Frequently Asked Questions
CARU and QTAP have a correlation of 0.53, meaning they provide meaningful diversification benefit when combined. Depending on your allocation goals, holding both could reduce overall portfolio risk.
CARU has higher volatility (22.70%) compared to QTAP (1.33%). In terms of maximum drawdown, CARU dropped -66.44% vs QTAP's -29.44%.
On 1-year performance, QTAP leads with 25.59% vs -15.14% for CARU. On fees, QTAP is cheaper at 0.79% per year.
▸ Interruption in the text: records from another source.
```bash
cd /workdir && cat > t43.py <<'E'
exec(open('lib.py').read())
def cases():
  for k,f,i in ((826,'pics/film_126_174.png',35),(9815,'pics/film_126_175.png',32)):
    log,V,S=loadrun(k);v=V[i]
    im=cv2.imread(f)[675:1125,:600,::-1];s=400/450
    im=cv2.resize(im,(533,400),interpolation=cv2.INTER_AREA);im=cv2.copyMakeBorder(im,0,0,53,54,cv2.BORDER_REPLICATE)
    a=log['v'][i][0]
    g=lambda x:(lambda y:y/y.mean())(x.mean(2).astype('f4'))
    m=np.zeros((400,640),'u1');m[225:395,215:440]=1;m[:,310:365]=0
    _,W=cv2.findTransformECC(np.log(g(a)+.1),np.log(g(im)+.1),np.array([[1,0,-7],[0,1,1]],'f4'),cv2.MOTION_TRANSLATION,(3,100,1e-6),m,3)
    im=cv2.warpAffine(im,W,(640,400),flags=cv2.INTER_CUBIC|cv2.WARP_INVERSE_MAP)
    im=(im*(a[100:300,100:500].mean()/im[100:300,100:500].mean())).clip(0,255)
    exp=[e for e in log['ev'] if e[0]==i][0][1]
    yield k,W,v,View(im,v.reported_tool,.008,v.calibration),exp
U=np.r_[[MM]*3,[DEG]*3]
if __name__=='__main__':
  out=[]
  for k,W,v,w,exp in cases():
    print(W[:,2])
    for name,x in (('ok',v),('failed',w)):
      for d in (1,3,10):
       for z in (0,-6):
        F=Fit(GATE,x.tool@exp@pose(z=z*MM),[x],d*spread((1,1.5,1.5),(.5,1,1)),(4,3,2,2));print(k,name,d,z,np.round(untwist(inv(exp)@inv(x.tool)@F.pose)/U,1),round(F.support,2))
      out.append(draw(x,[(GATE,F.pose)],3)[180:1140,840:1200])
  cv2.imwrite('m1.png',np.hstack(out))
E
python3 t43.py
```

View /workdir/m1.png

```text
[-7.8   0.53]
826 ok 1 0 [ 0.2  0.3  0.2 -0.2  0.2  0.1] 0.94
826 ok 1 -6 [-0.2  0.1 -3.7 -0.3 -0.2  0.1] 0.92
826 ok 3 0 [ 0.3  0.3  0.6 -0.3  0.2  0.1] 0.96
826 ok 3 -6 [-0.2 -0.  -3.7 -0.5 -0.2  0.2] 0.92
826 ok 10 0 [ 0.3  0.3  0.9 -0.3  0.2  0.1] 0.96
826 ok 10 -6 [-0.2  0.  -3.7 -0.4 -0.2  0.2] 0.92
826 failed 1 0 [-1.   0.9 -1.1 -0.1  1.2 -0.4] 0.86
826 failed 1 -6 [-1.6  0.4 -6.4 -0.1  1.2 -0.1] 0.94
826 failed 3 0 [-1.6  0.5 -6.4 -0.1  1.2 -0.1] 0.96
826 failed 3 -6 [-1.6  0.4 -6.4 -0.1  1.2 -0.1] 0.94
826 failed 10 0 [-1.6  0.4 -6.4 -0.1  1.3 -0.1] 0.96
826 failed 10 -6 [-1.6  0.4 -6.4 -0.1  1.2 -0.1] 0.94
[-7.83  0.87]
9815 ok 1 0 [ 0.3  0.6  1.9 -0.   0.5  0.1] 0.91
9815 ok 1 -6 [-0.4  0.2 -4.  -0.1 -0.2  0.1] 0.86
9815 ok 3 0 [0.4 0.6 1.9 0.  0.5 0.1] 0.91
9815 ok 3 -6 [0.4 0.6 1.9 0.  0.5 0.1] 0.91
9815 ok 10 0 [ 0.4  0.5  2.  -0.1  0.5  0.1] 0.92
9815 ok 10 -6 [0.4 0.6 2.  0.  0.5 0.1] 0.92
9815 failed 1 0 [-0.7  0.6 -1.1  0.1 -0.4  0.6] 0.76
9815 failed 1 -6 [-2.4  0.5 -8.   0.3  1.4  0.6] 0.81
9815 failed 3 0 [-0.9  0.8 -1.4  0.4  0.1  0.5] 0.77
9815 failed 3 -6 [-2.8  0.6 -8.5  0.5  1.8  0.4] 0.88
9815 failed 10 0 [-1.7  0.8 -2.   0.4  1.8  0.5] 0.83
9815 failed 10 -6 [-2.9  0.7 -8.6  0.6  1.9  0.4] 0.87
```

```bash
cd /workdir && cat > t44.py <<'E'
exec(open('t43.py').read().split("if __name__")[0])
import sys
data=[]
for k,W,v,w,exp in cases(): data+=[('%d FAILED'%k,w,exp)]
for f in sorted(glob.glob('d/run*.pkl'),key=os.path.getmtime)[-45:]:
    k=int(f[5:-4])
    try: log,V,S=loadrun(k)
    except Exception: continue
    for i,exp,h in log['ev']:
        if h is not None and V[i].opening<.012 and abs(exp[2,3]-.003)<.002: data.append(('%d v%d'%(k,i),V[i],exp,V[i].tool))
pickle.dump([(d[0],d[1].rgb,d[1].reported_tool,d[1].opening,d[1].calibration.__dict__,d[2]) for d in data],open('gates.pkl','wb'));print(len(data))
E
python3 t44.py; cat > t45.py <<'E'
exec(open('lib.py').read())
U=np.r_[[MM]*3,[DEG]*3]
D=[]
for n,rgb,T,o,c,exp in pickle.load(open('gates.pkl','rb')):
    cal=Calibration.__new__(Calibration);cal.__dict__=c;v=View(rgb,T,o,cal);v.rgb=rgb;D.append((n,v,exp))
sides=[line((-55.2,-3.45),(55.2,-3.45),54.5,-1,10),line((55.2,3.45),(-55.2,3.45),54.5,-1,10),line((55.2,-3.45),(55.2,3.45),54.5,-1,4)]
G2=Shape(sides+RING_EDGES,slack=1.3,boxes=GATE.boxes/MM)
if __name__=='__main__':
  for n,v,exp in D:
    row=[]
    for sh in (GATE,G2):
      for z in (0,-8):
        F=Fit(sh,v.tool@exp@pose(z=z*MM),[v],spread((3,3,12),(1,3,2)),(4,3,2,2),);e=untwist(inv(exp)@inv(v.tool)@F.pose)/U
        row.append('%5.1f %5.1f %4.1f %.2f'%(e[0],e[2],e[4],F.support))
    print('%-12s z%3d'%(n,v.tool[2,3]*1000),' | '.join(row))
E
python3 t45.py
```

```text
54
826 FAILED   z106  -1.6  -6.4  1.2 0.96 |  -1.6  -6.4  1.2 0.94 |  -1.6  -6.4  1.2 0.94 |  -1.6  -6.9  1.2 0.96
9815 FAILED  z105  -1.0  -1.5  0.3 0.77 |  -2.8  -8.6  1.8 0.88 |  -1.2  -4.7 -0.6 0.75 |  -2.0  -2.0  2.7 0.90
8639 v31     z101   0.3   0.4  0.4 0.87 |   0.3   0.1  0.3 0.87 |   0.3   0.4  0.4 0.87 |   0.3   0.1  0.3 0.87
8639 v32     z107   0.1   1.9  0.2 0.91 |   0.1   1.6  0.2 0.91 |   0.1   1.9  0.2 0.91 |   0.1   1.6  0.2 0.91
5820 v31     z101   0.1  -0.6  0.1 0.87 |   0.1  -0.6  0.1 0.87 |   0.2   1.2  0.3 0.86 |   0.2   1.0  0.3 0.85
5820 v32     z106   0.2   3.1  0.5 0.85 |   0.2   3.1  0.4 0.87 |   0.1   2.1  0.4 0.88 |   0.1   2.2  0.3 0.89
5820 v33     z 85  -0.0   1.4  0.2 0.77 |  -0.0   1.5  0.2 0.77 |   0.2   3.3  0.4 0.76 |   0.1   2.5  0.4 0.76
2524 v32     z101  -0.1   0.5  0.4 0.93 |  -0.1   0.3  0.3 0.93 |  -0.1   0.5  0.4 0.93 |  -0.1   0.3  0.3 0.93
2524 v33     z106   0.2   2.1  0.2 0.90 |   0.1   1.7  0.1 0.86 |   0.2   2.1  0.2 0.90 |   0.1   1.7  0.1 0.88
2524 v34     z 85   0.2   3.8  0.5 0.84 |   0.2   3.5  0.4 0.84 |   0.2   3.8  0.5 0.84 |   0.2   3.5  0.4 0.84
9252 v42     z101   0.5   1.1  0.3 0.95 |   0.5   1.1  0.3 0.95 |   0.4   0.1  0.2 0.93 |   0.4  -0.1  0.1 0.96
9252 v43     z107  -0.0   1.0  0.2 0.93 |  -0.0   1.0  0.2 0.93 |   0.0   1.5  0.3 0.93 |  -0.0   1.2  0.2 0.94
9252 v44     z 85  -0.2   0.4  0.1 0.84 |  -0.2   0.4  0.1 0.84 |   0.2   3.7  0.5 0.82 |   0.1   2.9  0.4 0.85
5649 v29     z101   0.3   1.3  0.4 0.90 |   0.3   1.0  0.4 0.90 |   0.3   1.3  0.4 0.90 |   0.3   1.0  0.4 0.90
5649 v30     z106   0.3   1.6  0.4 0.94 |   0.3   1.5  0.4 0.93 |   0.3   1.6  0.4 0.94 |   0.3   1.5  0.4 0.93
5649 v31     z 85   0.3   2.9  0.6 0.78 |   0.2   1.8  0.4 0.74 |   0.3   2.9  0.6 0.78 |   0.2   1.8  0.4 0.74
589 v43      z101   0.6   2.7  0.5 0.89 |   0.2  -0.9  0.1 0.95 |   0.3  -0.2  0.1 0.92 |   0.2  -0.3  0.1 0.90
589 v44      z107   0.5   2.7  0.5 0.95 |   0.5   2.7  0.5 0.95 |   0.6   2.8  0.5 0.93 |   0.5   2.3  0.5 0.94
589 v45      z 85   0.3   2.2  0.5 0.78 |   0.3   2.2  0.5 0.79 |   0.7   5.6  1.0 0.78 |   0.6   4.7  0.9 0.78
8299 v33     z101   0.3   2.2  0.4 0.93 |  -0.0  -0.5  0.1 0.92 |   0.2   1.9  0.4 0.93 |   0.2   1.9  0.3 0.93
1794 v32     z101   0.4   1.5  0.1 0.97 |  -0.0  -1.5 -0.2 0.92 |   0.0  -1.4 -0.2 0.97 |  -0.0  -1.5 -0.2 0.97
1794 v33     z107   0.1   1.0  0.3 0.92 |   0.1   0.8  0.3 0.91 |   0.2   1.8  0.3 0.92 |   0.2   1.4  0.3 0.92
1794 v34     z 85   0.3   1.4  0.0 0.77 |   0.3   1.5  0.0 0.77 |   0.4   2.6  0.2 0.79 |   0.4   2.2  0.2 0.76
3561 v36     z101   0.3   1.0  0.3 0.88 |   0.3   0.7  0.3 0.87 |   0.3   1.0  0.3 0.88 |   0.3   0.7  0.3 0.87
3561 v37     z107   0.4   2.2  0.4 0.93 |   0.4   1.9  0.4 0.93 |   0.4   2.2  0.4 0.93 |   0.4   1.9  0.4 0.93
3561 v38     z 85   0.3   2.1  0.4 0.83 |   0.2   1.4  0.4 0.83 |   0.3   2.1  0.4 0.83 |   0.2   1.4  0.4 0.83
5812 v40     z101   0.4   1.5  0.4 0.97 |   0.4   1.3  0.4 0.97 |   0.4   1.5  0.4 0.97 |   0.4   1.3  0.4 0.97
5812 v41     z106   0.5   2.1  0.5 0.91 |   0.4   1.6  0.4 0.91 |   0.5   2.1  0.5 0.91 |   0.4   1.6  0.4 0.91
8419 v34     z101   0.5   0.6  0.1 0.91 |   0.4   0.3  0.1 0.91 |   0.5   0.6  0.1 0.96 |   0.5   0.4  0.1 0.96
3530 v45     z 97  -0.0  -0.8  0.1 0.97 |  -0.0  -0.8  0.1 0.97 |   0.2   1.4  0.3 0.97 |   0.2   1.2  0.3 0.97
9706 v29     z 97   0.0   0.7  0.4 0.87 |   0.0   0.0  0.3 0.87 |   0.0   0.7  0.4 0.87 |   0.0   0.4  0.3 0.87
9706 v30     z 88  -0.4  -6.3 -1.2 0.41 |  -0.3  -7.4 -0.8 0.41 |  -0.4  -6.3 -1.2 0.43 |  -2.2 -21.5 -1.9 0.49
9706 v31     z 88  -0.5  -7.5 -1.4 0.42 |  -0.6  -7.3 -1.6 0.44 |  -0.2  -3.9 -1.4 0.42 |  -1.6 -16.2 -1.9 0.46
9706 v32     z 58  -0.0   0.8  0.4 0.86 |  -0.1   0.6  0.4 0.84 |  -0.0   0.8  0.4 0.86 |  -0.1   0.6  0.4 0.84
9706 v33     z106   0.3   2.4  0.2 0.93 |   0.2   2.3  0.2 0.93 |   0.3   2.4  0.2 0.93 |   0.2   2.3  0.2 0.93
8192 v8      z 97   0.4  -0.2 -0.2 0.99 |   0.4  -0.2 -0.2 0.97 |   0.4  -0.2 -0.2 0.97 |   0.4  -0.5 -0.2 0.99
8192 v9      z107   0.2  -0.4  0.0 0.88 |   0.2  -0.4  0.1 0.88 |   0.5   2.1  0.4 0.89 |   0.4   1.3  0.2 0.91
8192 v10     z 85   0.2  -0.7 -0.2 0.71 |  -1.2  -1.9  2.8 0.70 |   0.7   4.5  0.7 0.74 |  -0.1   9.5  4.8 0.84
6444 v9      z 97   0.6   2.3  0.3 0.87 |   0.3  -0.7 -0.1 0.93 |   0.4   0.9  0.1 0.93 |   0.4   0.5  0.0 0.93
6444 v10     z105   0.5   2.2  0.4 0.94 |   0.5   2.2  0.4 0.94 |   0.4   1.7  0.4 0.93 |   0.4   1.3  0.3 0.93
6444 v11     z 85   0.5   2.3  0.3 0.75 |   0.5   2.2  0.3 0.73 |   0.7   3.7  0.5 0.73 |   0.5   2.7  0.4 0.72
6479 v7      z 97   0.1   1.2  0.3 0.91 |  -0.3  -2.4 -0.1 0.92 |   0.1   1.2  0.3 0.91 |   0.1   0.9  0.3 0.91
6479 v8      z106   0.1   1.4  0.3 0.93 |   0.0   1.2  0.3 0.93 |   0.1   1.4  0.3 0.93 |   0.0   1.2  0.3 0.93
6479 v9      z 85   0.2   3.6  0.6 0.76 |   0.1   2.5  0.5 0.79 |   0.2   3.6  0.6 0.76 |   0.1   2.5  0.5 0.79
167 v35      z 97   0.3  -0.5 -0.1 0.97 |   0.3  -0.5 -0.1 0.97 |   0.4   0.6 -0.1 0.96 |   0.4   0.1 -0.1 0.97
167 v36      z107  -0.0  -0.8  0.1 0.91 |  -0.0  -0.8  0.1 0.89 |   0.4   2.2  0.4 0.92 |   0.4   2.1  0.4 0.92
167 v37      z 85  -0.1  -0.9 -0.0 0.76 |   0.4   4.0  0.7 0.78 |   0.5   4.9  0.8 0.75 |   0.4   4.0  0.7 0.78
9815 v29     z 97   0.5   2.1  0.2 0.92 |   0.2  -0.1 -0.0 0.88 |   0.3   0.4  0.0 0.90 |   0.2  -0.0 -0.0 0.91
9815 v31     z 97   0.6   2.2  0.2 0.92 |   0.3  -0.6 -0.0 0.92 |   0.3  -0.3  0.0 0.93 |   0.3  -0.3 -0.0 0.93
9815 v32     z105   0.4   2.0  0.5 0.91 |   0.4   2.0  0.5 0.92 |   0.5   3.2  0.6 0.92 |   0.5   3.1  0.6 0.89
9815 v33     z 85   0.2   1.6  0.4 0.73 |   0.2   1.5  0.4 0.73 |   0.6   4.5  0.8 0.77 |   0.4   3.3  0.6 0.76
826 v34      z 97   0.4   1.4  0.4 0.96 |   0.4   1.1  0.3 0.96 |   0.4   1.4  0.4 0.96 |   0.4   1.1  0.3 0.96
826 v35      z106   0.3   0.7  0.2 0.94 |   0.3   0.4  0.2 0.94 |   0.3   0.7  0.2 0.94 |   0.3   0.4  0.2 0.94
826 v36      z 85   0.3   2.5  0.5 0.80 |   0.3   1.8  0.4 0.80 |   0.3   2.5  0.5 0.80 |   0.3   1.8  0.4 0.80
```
On volatility, QTAP has been the lower-risk option at 1.33%. The better choice depends on whether you care most about return, fees, risk, or income.
Over the 1-year period, QTAP has performed better with a 25.59% return vs -15.14%. Past performance does not guarantee future results, so compare this with risk, fees, and fund exposure.
QTAP is cheaper with a 0.79% expense ratio, compared with 0.95% for CARU.
CARU and QTAP have nearly identical dividend yields, around 0.00%.
They also come from different issuers: Max and Innovator. Their fees differ too: 0.95% for CARU and 0.79% for QTAP.
QTAP currently has the higher Sharpe Ratio (4.62 vs -0.22), meaning it's delivered slightly more return per unit of risk over the trailing 12 months. However, this ranking shifts over time - use the Risk/Return Score above for a more comprehensive view that combines Sharpe, Sortino, and other measures used by quantitative funds.